Today we're going to start a short series on the heraldry contained on and in a building in central London,* near the Houses of Parliament and Westminster Abbey.
The Middlesex Guildhall was completed in 1913 as a joint home for Middlesex County Council and for the Middlesex Quarter Sessions. It was built as a work of art: “a dainty piece of ornament set among the austere and formal buildings of the neighbourhood”. After the disbanding of the Council in 1965, the Guildhall continued to serve as a court (The Crown Court at the Middlesex Guildhall) and was then refurbished extensively between 2007-2009 to become the home for the new Supreme Court of the United Kingdom and the Judicial Committee of the Privy Council.
While some county councils have decorated their palaces with representations of the boroughs within their area, there is none of that here; only Middlesex itself is celebrated.
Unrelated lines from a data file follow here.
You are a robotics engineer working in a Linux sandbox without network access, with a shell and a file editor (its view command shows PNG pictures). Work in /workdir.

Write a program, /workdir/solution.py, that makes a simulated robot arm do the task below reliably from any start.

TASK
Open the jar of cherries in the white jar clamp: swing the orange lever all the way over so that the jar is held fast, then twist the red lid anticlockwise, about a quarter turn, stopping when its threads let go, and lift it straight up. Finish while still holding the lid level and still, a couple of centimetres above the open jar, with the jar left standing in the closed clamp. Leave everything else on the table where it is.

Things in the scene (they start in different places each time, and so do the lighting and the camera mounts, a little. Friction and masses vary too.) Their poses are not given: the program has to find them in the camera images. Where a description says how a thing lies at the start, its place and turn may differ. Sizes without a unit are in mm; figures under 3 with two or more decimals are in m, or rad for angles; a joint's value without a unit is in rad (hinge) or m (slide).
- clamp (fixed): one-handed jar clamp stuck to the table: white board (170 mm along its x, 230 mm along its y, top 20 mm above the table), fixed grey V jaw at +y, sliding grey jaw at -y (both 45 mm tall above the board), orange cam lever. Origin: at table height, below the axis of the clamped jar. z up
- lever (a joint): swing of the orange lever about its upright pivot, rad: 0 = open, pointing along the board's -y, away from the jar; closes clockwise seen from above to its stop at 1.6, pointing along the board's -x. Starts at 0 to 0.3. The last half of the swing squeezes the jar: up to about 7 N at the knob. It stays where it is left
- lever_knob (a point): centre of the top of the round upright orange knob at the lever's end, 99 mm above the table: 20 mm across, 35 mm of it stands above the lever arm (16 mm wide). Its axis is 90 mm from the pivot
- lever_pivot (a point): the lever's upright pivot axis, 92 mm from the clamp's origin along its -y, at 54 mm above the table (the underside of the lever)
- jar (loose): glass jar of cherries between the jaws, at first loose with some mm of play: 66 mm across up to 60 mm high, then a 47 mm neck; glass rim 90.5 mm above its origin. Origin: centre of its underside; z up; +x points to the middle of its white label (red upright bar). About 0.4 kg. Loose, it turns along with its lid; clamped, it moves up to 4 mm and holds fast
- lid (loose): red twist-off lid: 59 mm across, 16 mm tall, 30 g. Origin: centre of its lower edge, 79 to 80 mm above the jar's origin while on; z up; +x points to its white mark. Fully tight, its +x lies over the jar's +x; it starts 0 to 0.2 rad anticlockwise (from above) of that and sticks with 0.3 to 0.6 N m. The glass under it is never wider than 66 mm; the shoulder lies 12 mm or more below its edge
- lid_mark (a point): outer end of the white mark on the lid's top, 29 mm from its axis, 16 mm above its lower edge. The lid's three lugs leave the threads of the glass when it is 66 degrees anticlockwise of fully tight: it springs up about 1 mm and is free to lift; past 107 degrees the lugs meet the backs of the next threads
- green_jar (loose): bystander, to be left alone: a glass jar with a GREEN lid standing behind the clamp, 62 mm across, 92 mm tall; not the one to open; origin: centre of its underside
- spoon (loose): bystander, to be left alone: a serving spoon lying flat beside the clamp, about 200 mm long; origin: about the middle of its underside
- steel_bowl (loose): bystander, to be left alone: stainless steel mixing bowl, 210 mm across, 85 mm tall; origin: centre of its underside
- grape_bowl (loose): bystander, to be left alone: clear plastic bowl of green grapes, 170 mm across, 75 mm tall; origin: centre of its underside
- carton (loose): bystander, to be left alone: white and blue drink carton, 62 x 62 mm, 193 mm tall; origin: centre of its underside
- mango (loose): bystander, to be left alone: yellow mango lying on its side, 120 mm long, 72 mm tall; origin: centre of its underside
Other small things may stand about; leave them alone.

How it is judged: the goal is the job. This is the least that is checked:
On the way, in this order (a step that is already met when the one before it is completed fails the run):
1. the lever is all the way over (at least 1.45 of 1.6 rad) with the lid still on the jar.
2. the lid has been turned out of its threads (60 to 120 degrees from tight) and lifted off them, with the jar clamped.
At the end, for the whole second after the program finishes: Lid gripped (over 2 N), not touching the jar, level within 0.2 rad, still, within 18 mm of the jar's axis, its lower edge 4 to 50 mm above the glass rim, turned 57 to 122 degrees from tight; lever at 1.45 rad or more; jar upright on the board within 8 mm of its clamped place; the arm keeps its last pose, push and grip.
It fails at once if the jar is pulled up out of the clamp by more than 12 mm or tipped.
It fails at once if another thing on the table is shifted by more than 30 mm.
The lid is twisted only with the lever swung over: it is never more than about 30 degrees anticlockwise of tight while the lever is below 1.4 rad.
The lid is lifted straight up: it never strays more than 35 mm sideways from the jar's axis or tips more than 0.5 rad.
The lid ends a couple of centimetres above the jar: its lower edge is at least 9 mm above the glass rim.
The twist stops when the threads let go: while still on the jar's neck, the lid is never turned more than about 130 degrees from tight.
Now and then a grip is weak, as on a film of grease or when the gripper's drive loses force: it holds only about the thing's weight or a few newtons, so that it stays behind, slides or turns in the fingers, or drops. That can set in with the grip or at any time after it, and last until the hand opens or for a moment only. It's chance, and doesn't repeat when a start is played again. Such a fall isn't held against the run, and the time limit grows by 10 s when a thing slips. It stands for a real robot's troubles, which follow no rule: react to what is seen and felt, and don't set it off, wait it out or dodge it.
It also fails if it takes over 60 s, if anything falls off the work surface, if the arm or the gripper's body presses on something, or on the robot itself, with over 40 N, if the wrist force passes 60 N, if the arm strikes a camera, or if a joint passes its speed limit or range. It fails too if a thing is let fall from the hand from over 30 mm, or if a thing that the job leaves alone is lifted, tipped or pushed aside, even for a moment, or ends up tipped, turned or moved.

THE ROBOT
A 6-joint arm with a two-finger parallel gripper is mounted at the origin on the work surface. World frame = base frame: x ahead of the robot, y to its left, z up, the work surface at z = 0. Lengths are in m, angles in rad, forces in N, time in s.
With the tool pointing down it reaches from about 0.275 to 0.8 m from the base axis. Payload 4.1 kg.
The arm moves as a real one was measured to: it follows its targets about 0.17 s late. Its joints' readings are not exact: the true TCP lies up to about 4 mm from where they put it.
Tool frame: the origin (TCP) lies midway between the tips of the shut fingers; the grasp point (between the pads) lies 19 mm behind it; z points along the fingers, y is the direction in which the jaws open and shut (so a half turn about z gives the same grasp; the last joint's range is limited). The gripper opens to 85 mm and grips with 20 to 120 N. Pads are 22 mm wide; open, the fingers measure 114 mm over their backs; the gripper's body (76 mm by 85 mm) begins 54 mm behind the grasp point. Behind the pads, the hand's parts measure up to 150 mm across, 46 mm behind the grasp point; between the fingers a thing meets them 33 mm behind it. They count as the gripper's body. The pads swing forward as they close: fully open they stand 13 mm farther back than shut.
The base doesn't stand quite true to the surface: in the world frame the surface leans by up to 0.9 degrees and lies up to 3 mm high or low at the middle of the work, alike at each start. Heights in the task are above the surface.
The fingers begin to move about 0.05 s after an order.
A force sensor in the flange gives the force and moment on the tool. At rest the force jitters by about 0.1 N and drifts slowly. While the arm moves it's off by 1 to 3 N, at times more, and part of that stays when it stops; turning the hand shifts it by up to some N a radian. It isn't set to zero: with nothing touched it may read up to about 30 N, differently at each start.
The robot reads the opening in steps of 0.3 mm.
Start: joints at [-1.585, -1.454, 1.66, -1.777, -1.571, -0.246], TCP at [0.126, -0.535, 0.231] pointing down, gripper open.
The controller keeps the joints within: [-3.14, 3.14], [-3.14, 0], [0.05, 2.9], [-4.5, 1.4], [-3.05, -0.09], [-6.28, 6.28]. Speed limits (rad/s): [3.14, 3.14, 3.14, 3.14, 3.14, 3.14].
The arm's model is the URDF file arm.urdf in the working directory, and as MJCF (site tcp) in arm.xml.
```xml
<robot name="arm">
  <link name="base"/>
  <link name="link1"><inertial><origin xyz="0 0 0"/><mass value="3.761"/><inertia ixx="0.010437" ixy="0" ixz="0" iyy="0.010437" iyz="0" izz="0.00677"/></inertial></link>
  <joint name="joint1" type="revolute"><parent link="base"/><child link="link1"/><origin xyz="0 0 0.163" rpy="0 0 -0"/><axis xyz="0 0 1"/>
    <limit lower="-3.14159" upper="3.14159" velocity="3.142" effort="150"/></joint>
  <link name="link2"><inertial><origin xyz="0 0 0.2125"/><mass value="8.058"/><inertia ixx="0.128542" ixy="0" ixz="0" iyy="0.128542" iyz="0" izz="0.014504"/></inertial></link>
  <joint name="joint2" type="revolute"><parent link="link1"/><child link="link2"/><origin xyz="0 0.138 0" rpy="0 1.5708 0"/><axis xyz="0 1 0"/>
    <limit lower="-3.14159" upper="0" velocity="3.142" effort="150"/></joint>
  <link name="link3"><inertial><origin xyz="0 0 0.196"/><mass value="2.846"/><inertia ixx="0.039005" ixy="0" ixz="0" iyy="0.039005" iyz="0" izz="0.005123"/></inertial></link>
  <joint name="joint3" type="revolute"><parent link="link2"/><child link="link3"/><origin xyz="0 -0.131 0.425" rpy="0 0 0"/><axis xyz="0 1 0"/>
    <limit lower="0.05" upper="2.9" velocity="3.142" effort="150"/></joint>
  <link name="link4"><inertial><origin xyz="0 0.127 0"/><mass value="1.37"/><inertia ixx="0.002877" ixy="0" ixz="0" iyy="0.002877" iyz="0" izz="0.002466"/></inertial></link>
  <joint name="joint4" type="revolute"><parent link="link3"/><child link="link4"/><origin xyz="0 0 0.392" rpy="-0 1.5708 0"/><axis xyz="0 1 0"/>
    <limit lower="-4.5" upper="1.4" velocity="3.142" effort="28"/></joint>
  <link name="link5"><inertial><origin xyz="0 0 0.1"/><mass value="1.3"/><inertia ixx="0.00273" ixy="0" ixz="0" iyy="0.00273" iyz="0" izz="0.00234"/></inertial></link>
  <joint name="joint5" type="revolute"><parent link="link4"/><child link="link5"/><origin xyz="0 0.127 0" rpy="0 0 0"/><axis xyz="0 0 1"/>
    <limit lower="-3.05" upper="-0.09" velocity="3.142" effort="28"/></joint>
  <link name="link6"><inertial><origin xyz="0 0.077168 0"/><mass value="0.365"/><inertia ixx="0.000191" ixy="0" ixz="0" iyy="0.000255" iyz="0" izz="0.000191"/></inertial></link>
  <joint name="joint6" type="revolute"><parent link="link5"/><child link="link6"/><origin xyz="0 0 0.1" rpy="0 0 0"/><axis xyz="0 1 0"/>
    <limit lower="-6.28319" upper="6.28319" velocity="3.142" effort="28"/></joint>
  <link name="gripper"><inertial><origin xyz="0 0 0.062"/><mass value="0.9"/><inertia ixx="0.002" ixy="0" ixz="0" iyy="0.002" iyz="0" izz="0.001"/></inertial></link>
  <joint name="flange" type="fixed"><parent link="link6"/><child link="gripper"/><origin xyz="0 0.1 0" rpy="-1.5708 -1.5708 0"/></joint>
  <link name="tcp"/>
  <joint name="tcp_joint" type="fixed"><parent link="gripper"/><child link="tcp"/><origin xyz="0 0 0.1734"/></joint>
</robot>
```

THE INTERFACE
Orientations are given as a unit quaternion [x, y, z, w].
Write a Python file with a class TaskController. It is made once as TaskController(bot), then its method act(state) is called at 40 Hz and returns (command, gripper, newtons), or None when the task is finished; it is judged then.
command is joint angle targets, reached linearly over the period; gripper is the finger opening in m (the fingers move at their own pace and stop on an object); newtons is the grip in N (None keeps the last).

The arms of Middlesex (or rather of the former County Council) appear throughout the Guildhall: Gules three seaxes in pale below a Saxon crown or. The arms were granted in 1910 and Middlesex was evidently proud of them, for they appear just about everywhere you look, inside and outside of the building.
Here are just a few examples from the exterior of the building:
And here, over the main entrance, along with a more modern example of the Royal Arms of the United Kingdom:
So, having made our way along the building and to the main entrance, next time we'll look at some of the representations of the arms of Middlesex inside the building!
* Yes, I know that technically this building is situated in Westminster, Central London. Just like I happen to live in Duncanville, a part of the Dallas-Fort Worth Metroplex. It is a distinction that pretty much only the people who actually live here care to make. I tell people I live in Dallas, even though technically speaking, I don't. Here, I'm going to say that the Supreme Court building is located in London, even though technically speaking, it isn't.